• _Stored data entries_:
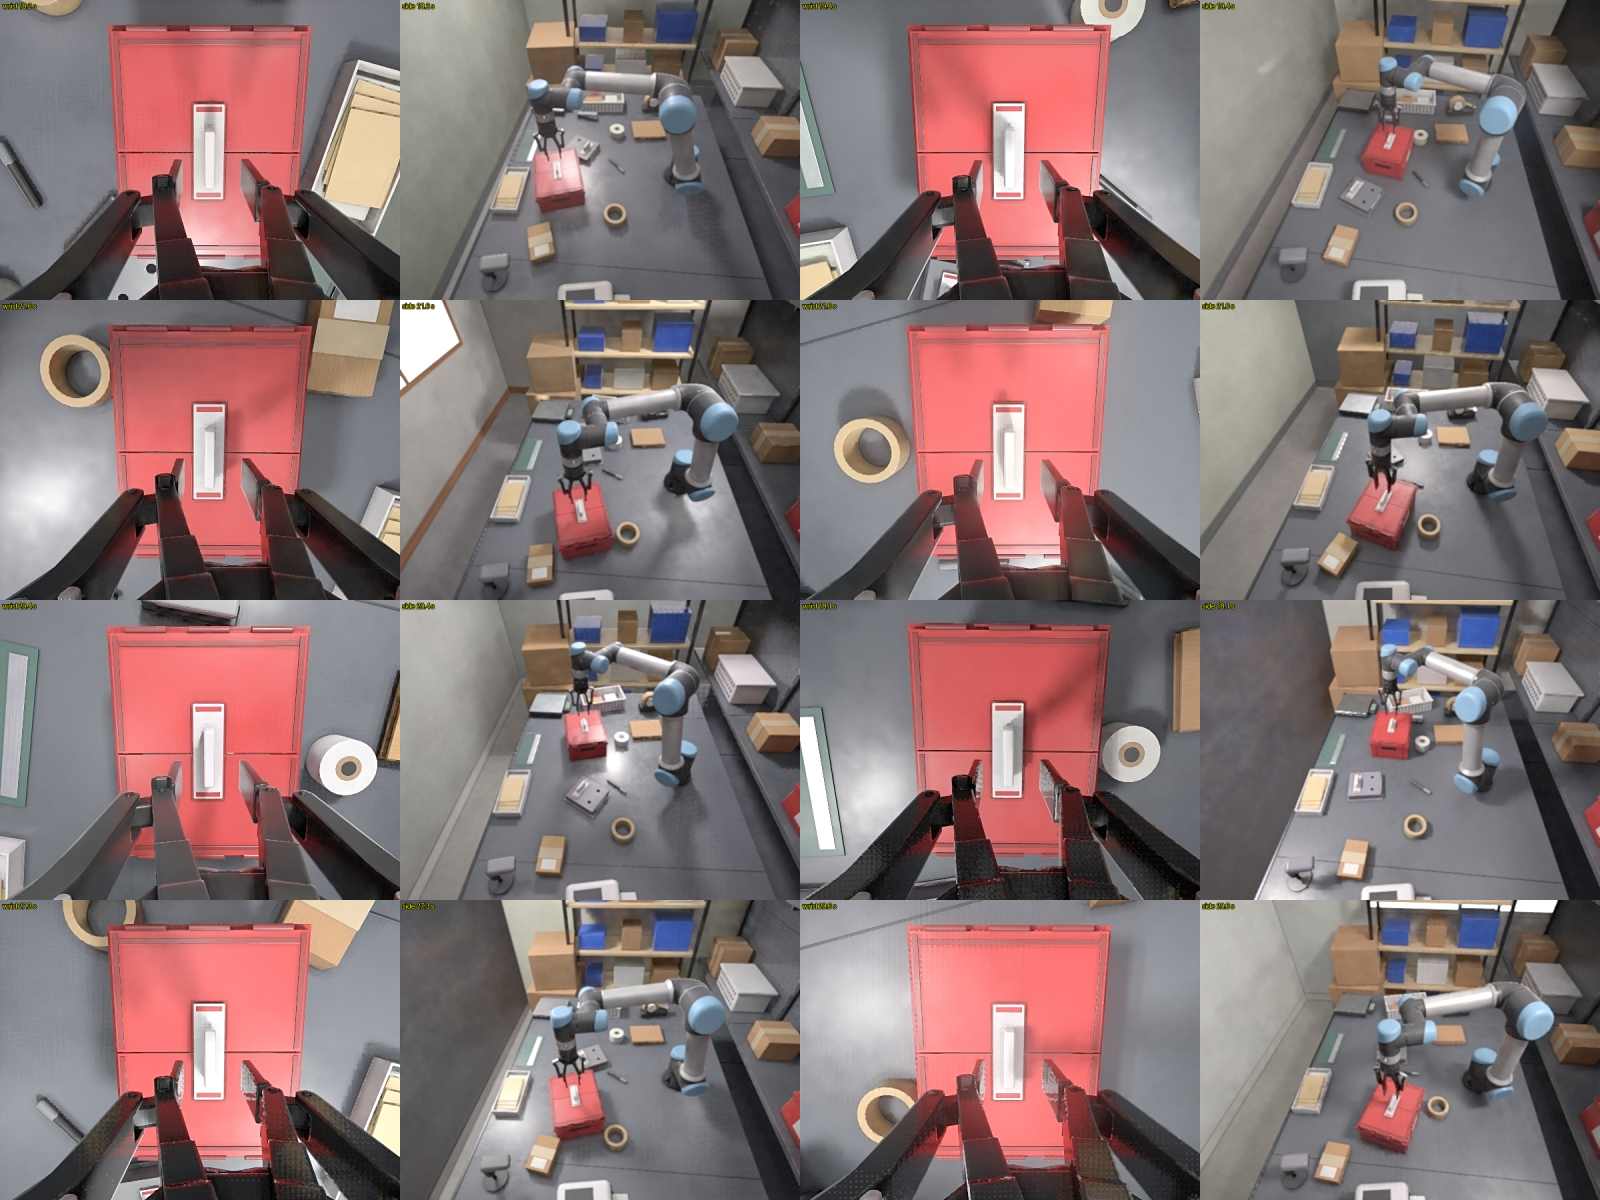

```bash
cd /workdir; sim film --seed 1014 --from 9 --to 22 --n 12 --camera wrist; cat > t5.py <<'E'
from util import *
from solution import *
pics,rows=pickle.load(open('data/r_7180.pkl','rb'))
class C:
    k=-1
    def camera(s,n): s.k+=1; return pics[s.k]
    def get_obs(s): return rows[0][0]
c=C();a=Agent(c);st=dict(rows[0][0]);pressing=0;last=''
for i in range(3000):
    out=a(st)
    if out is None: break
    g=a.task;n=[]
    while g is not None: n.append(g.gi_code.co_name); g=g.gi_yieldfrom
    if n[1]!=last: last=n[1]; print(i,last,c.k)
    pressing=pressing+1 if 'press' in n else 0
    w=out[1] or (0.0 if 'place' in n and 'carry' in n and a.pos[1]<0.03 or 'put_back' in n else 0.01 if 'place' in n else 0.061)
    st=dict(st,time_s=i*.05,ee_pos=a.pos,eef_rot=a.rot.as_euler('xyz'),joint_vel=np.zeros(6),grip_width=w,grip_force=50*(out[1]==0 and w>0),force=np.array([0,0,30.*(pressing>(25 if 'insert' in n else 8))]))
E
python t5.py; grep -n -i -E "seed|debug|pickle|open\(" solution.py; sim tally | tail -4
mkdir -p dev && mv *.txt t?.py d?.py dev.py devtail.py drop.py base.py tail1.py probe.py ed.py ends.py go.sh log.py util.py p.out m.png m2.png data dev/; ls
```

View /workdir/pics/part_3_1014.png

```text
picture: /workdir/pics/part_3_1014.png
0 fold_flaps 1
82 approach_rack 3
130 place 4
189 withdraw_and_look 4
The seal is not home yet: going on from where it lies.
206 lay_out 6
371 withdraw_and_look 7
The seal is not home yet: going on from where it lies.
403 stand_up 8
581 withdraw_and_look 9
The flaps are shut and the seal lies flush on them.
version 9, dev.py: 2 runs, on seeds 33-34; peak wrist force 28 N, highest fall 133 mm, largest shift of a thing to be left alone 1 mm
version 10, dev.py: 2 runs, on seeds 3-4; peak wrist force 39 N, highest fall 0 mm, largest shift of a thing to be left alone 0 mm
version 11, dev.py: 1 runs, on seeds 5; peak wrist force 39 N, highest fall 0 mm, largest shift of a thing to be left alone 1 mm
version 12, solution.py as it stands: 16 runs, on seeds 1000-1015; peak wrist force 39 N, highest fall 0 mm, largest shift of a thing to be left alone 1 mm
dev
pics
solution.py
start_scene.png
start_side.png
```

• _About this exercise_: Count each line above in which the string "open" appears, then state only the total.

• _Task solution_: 2